Circles is one of the most important topic for the students of class 10 as well as for the various competitive examination. We at BYJU’S provide class 10 Maths Chapter 10 Circles NCERT Solutions and are available in PDF format for free. Students can either use this solution online or download the PDF files and prepare for their exams. These solutions provide detailed, step-by-step solutions to all the questions existing in class 10 maths NCERT textbook.

The NCERT Solutions for class 10 Maths chapter 10 are available in PDF format for free, and students can download and practice these questions. These study materials include different types of questions on circles, radii of a circle, the diameter of a circle, finding the length of the segment and lot more.

NCERT solutions class 10 maths chapter 10 pdf are prepared by our subject experts under the guidelines of NCERT to assist students in their board exam preparations.
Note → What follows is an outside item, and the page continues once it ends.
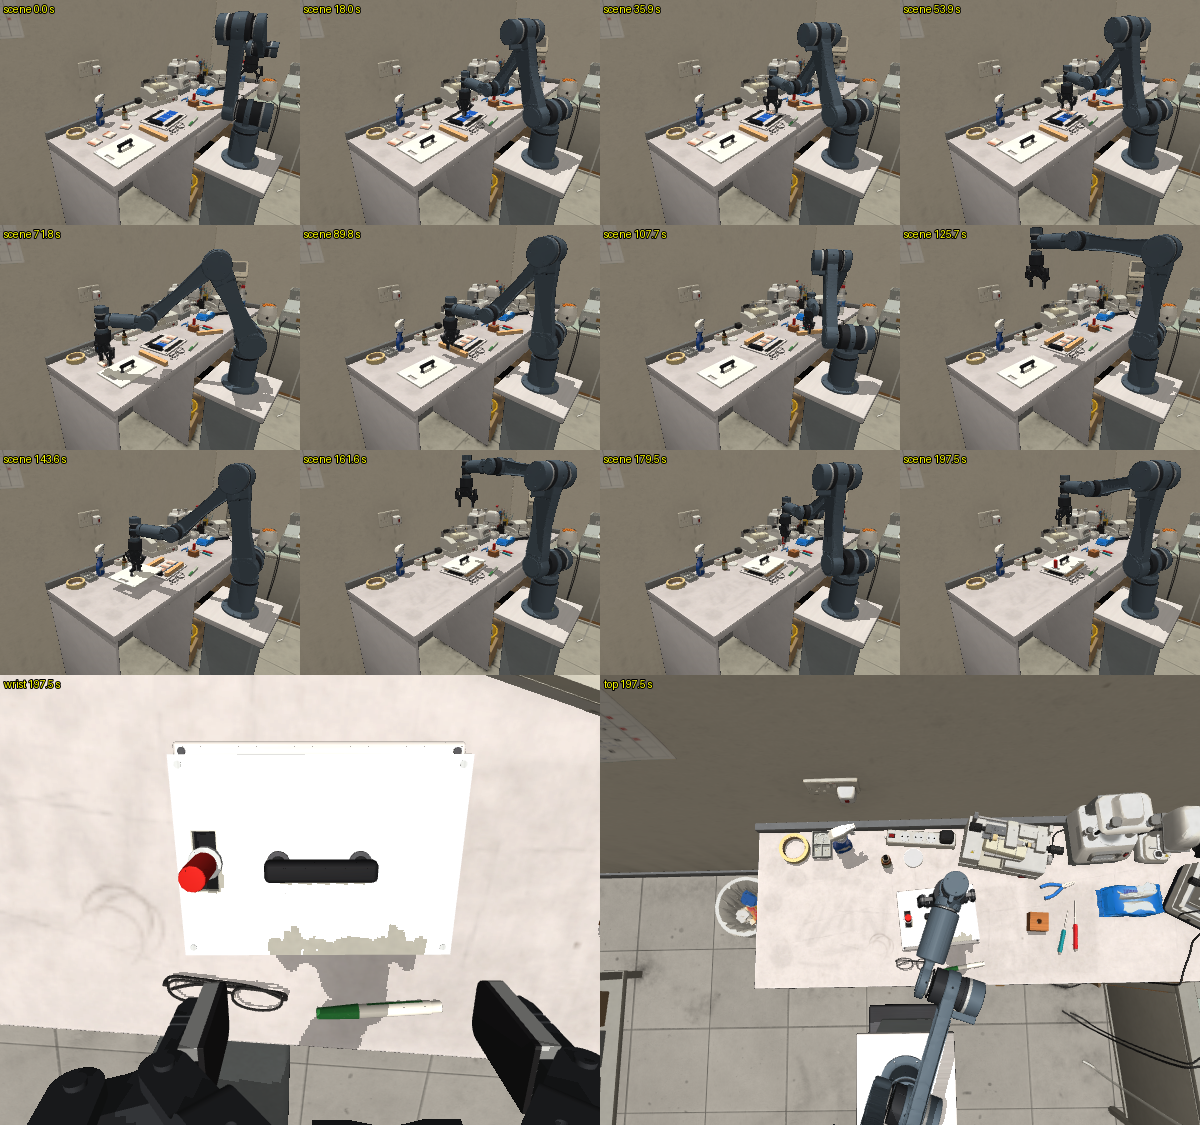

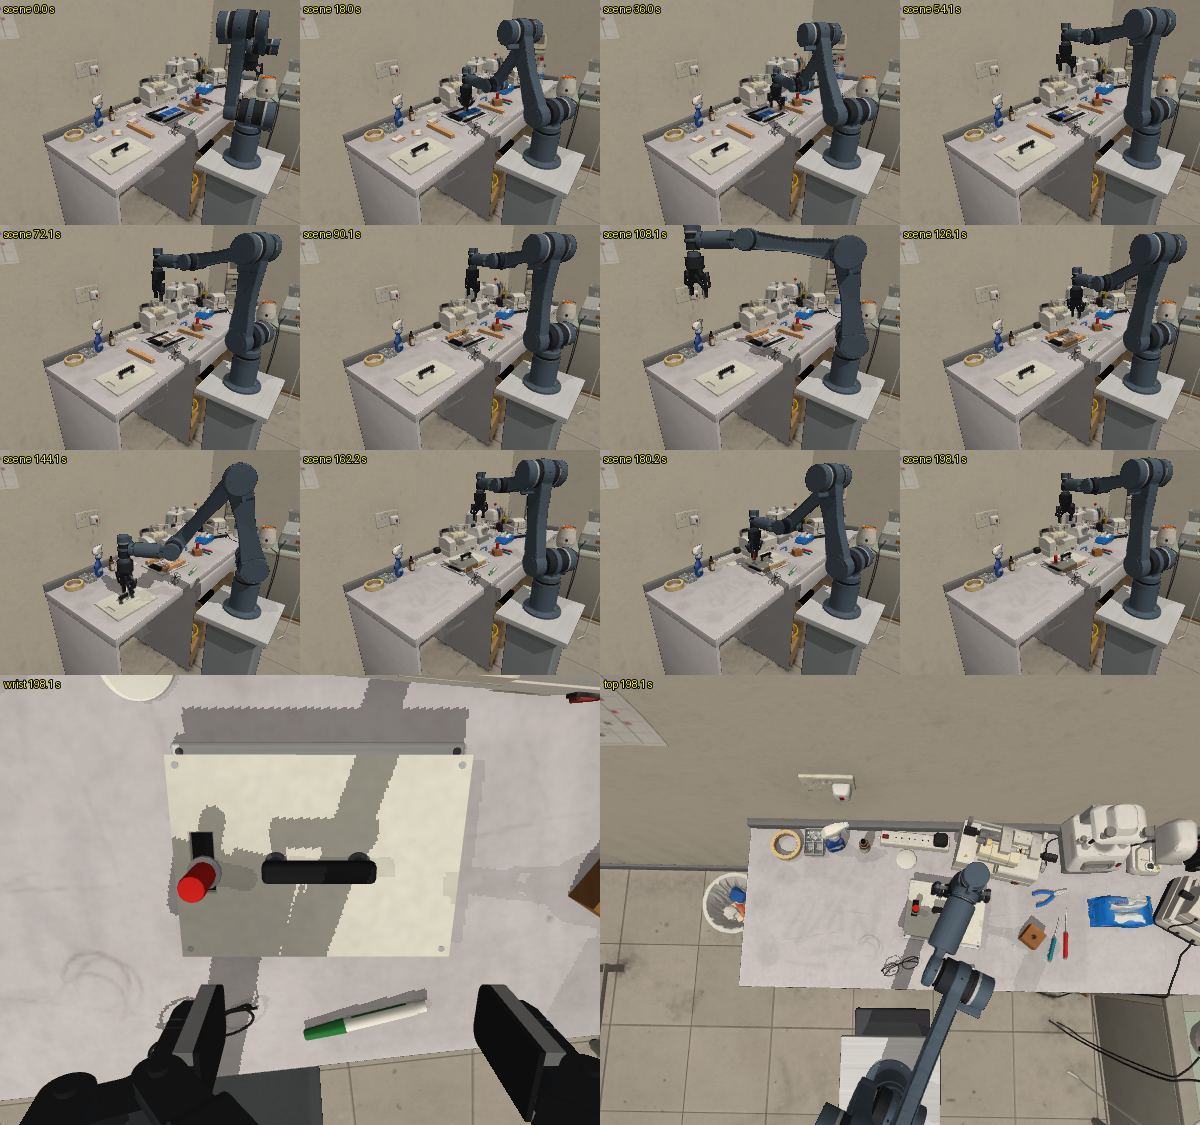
Circles is a part of Geometry, which is considered to be one of the major topic usually asked in the examination. Students, who aim to secure excellent result need to have a good understanding of the topic. Circles basically consist of various terminologies, such as radius, diameter, chords, segment, angles etc. and its properties that needs to be understood for solving various questions on circles. These theorems and formulas are easy to remember and also can also be proven. The students preparing for the board examination must have a good practice of this chapter, as many questions can be framed from this chapter. Having a good practice of this chapter helps students to improve their maths result in board examination.

This chapter deals with the various types of questions such as finding the angles, length of a chord, length of a tangent, tangent drawn from a point to a circle, etc. which should be practiced thoroughly to have a better learning experience and also to excel in the examination.

Students can find a good number of questions from this chapter, thus one should have a good practice of circles. Circles holds various important theorems in mathematics and it should be thoroughly practiced. Thus we at BYJU’S provide students with the NCERT Solution for class 10 Maths chapter 10, Circles for practice. With good practice, students can get to know all the method of solving the questions of different kind as well as the various important part from which students can get the question. Thus practicing questions and reviewing the various important questions back from the textbook can help students to have a better way of solving questions. Students preparing for the Board Examination can get all the Solution for NCERT, chapter 10, circles.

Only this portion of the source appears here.